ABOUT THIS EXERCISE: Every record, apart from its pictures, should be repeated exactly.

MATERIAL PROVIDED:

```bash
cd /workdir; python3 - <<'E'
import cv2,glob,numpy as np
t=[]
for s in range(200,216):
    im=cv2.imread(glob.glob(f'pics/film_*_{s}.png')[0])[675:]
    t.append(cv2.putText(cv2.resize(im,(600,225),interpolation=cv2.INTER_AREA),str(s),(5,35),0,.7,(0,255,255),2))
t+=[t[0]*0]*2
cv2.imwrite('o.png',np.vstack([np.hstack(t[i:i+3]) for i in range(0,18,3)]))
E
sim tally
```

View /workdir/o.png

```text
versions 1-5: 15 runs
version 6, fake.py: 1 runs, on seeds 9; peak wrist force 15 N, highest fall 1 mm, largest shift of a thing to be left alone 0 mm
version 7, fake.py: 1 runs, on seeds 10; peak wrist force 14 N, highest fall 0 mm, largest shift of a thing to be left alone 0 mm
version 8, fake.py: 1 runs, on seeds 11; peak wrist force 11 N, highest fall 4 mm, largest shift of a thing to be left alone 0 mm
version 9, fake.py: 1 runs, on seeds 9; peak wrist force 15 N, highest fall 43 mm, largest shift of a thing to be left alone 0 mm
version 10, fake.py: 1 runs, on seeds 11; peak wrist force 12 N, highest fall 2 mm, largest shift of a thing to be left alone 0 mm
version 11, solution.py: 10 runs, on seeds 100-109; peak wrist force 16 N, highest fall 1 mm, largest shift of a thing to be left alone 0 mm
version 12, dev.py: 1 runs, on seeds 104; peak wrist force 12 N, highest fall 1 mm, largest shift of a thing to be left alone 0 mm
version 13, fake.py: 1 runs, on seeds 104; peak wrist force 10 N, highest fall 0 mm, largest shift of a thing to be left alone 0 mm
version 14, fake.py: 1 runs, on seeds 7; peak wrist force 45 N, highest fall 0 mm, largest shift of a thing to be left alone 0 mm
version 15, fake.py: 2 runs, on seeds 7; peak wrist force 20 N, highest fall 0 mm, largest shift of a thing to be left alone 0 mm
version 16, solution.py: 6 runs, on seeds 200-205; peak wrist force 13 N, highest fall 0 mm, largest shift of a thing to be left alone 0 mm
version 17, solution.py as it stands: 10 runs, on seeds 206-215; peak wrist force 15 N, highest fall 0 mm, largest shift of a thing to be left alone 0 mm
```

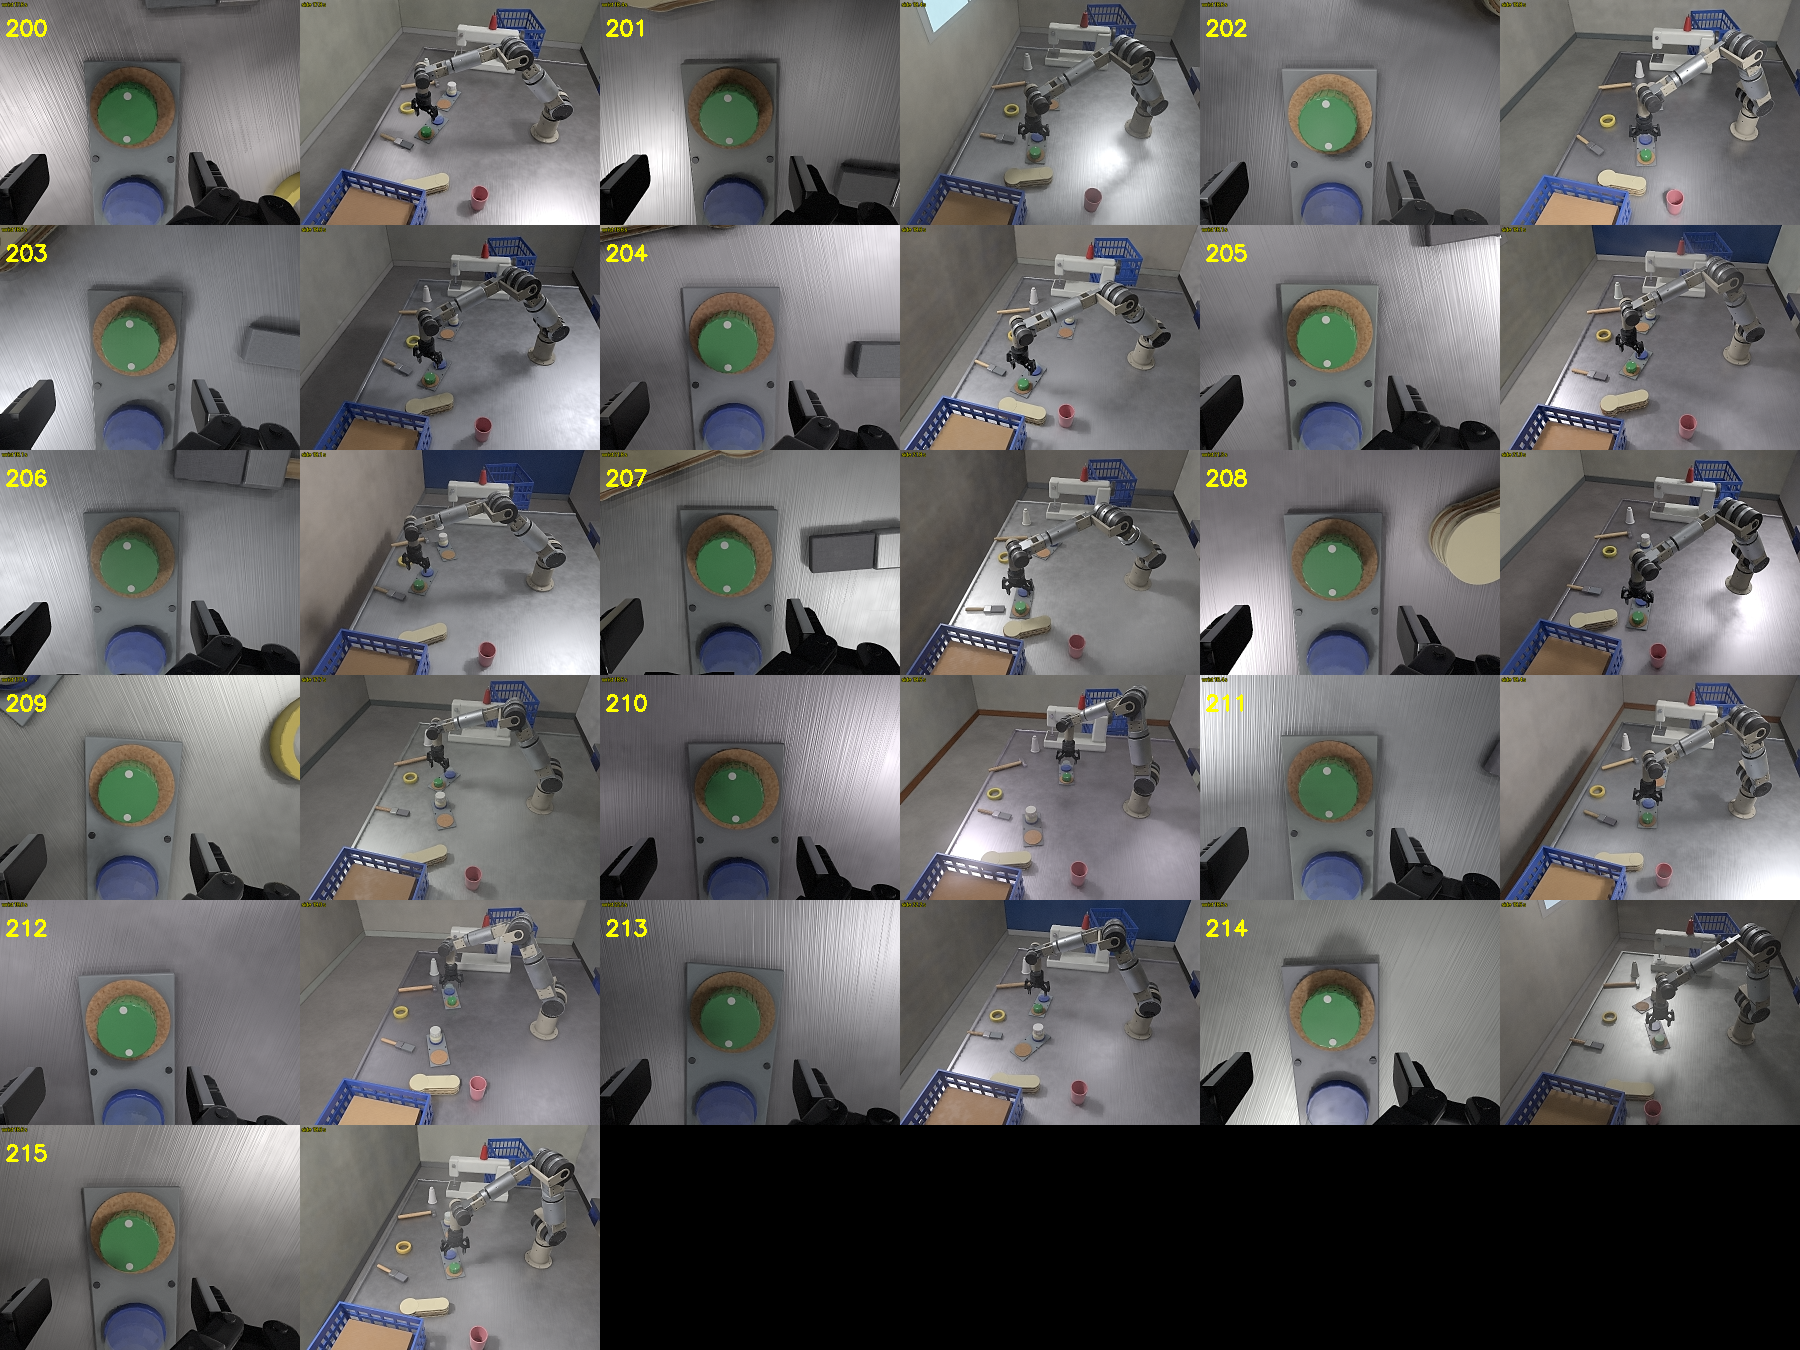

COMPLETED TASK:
```bash
cd /workdir; python3 - <<'E'
import cv2,glob,numpy as np
t=[]
for s in range(200,216):
    im=cv2.imread(glob.glob(f'pics/film_*_{s}.png')[0])[675:]
    t.append(cv2.putText(cv2.resize(im,(600,225),interpolation=cv2.INTER_AREA),str(s),(5,35),0,.7,(0,255,255),2))
t+=[t[0]*0]*2
cv2.imwrite('o.png',np.vstack([np.hstack(t[i:i+3]) for i in range(0,18,3)]))
E
sim tally
```

View /workdir/o.png

```text
versions 1-5: 15 runs
version 6, fake.py: 1 runs, on seeds 9; peak wrist force 15 N, highest fall 1 mm, largest shift of a thing to be left alone 0 mm
version 7, fake.py: 1 runs, on seeds 10; peak wrist force 14 N, highest fall 0 mm, largest shift of a thing to be left alone 0 mm
version 8, fake.py: 1 runs, on seeds 11; peak wrist force 11 N, highest fall 4 mm, largest shift of a thing to be left alone 0 mm
version 9, fake.py: 1 runs, on seeds 9; peak wrist force 15 N, highest fall 43 mm, largest shift of a thing to be left alone 0 mm
version 10, fake.py: 1 runs, on seeds 11; peak wrist force 12 N, highest fall 2 mm, largest shift of a thing to be left alone 0 mm
version 11, solution.py: 10 runs, on seeds 100-109; peak wrist force 16 N, highest fall 1 mm, largest shift of a thing to be left alone 0 mm
version 12, dev.py: 1 runs, on seeds 104; peak wrist force 12 N, highest fall 1 mm, largest shift of a thing to be left alone 0 mm
version 13, fake.py: 1 runs, on seeds 104; peak wrist force 10 N, highest fall 0 mm, largest shift of a thing to be left alone 0 mm
version 14, fake.py: 1 runs, on seeds 7; peak wrist force 45 N, highest fall 0 mm, largest shift of a thing to be left alone 0 mm
version 15, fake.py: 2 runs, on seeds 7; peak wrist force 20 N, highest fall 0 mm, largest shift of a thing to be left alone 0 mm
version 16, solution.py: 6 runs, on seeds 200-205; peak wrist force 13 N, highest fall 0 mm, largest shift of a thing to be left alone 0 mm
version 17, solution.py as it stands: 10 runs, on seeds 206-215; peak wrist force 15 N, highest fall 0 mm, largest shift of a thing to be left alone 0 mm
```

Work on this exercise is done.